The Feminist part, on the other hand, would hyper-fixate on the idea that she is a "woman" and would do everything in her power to try and force herself into that label. She still does that to this day, and I can tell that it really bothers and hurts her. In looking closer at her hurts, I can see why she has these internal struggles. Back when we were in our early 20's, we got diagnosed with PCOS, and due to the lack of periods and the possibility that we might have fertility issues if we ever try for a child someday, we broke down really badly. These very real struggles made me feel like a defective woman and I would often express to therapists that I didn't "feel female enough". I knew it didn't make much sense because I was assigned female at birth, but something still felt so wrong. So when I found a community of women who were saying things affirming our sex at birth, the Feminist part took it and ran for the hills with it.

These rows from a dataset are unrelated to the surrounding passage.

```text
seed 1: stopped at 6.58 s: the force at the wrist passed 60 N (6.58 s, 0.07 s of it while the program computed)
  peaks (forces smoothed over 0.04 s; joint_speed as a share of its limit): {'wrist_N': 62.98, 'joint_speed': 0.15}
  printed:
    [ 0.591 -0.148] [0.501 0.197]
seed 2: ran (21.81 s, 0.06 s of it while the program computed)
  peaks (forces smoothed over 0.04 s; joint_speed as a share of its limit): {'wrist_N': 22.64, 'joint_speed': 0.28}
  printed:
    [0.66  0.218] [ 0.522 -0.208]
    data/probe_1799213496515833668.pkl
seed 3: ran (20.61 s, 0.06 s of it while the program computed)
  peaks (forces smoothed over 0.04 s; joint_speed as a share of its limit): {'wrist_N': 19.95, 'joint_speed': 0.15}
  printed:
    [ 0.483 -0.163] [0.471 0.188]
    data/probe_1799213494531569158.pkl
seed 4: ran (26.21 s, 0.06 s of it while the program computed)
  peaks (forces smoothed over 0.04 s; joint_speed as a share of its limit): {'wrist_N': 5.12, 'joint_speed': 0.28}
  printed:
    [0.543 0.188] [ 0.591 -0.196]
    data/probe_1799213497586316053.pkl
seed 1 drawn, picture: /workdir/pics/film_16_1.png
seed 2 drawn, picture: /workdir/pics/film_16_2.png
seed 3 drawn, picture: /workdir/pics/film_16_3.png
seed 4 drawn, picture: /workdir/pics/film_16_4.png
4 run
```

That's not to say that all of her ideas are correct or the only way to interpret gender, but it is to say that her actions and beliefs come from a place of genuine hurt and suffering... these are things I hope that we can all walk with her together about to help her heal.

...I guess when it comes down to it, we're all just a bunch of wayward spirits trying to find our way "home". We want to go to a Heavenly place someday where we can all rest in peace. I don't know if that would ever become a reality, but in any case, in order to make it to that place of Serenity, I think we all need to come together and work together as a family. I think it's the only way we'll ever find true rest and peace...

And as for me (Ponko), I'm starting to look at myself in comparison to Kyle and I'm starting to think that I might have emerged as a part from Kyle to try and be a Big Sister to some of the system members. I'm still learning more about myself as we speak, but I feel like I'm around the same internal age as Kyle (fifteen) and have a lot of the same attitudes that he has regarding being cheerful and fun-loving. I'm so glad that I get to be here and exist. I'm so grateful to be able to help out my system family. It really does feel like a blessing and gift from God or whoever's out there in the Universe running things.
tuesday_morning: (Muslim)
Quick background on me: I was raised Muslim from birth and ended up having doubts in my late teens before officially leaving Islam by the age of around 20 years old. The decision wasn't an easy one to make and, in all honesty, it was a traumatic decision for me to make, but I decided that I needed to leave it in order to more fully immerse myself in other religions and paths. Back in my younger days, my mother forbade me from learning about or participating in the practices of other religions. To an extent, I can see why she might have done that, but as someone looking back on the situation, I don't think this was the best thing for her to have done. In essence, her strictness is what ended up causing me to leave Islam in the first place... but now, almost eight years have passed. I can't continue blaming my mother forever about this. At some point, I have to make a decision about what I'm going to do with myself and my life... but I wonder what decision I should make. Do I follow what is the most logical? What feels best to me? But then, how do I know that what I am feeling is actually right as opposed to wrong or subjective?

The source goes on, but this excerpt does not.